There are two problems to consider here. First, HDI celebrates the very nations that are contributing most to climate change and other forms of ecological breakdown, in terms of their per capita rates of emissions and material use (e.g., the USA, Australia, Germany). In doing so, it promotes a model of development that is empirically incompatible with ecology. The average material footprint of nations with “very high” HDI scores is 26 t per capita, (four times over the sustainable boundary), while their average CO2 emissions is 11 tonnes per capita (six times over the boundary). It is not ecologically possible for all nations to consume at this level. In other words, the pursuit of development according to HDI – the objective that the UN and virtually every international development agency promotes – requires that the world “develops” to the point of ecological collapse. This is not a tenable approach for the 21st century.

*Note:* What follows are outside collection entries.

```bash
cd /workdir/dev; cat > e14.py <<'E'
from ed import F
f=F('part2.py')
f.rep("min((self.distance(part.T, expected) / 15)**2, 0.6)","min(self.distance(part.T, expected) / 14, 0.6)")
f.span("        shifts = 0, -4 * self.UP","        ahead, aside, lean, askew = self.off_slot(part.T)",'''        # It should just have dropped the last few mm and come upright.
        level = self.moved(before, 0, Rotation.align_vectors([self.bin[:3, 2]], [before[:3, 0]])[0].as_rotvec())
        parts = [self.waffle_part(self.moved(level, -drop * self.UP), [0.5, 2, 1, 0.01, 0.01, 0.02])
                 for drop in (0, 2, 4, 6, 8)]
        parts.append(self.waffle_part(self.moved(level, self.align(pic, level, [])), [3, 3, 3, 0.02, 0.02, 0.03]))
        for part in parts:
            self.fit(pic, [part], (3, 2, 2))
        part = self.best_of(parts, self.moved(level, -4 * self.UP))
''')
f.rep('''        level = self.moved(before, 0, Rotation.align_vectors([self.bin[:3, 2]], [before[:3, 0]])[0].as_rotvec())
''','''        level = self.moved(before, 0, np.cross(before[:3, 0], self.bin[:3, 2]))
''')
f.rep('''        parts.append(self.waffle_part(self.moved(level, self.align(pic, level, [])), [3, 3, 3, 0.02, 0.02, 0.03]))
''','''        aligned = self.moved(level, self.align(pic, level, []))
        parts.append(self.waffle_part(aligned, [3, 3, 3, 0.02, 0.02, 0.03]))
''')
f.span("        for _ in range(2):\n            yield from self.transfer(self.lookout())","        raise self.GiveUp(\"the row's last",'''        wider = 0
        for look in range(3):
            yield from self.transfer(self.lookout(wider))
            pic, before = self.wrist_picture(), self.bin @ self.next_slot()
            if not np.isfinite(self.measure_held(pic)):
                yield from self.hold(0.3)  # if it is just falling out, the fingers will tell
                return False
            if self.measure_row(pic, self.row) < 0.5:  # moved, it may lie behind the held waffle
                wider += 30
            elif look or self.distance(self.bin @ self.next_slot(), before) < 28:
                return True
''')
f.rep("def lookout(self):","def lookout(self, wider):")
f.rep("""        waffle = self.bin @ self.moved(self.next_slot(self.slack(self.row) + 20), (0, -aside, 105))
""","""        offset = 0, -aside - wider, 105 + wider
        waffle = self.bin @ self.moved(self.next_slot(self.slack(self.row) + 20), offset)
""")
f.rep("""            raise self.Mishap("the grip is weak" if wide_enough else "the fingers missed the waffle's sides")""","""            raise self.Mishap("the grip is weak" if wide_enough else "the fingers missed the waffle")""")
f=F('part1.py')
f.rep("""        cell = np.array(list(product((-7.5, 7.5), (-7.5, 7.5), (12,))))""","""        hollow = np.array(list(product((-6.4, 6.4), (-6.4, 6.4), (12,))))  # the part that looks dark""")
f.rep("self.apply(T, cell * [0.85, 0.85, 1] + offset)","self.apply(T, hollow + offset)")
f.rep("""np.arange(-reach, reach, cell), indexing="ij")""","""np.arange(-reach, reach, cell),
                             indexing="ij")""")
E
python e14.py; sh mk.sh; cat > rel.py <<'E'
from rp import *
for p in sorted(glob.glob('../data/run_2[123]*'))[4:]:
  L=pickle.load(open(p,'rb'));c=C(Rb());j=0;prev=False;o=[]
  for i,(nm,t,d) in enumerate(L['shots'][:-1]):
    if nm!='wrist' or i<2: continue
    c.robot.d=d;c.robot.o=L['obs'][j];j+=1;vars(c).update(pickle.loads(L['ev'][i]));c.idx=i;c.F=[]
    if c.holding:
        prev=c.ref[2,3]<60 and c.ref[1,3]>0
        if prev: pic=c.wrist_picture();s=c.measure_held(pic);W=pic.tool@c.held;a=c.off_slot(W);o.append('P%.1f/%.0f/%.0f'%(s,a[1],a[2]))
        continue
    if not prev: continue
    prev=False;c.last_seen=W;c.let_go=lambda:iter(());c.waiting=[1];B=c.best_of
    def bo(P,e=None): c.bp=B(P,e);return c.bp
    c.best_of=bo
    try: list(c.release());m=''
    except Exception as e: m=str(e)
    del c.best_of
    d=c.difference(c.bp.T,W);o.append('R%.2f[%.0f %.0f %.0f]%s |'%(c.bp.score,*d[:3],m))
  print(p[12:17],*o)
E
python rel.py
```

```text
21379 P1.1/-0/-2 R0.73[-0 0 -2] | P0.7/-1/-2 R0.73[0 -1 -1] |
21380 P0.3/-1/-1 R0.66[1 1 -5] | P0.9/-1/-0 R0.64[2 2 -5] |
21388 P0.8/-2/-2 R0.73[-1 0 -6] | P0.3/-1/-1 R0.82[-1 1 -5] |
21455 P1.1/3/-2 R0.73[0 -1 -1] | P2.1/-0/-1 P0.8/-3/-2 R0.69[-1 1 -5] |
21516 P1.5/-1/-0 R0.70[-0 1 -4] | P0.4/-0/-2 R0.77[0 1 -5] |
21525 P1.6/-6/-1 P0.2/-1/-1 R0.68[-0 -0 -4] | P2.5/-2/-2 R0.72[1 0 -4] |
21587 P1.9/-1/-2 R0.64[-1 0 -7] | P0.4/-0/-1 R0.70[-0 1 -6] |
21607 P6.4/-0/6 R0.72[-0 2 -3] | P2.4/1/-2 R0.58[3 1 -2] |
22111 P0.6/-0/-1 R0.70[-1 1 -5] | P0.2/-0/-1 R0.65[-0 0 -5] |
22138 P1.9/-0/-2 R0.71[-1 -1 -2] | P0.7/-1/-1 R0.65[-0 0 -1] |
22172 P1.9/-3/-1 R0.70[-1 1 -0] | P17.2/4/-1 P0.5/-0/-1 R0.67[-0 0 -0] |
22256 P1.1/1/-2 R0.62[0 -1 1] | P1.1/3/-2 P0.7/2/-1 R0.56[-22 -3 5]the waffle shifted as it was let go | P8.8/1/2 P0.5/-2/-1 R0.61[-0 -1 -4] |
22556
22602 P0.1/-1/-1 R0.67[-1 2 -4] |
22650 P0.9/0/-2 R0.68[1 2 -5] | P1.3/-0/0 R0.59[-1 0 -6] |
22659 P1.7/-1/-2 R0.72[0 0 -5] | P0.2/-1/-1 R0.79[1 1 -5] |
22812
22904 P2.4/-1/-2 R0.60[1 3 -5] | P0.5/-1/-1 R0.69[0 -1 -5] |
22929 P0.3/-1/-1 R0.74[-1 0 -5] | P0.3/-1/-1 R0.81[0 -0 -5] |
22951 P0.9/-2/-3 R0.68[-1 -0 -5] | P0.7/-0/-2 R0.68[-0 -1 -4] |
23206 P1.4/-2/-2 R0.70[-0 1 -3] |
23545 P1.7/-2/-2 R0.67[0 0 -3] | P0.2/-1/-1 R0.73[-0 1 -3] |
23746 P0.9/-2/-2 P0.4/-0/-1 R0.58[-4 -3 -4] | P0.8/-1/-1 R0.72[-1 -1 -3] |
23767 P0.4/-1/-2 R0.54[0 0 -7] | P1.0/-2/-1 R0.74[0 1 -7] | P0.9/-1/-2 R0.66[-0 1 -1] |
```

The second problem is related to the first. We know that the countries of the global South suffer disproportionately from the negative impact of climate change and ecological breakdown on economic and human development, in terms of loss of life, financial cost, and lost potential income; indeed, climate change is now beginning to reverse key human development indicators in some regions, as agricultural yields decline and hunger rates rise (Hickel, 2017). In this sense, HDI embodies a contradiction whereby the process of maintaining high levels of development in high-income nations constrains development – and even drives de-development – in poorer nations. For a development indicator that purports to be universal, such a contradiction is indefensible.

3. Prospects for improving the ecological efficiency of income

The tight coupling between income and ecological impact is due to the fact that the income indicator (GNI) is a measurement of economic production and exchange, which has an intrinsic relationship to material use and (in a fossil fuel energy system) emissions. The only way to resolve the problems with the HDI identified above is to break this relationship – to somehow achieve absolute decoupling of income from material use and emissions, such that high-income nations can maintain income per capita at very high levels while ecological impact falls to sustainable thresholds, and low-income nations can rise to high income per capita without overshooting sustainability thresholds.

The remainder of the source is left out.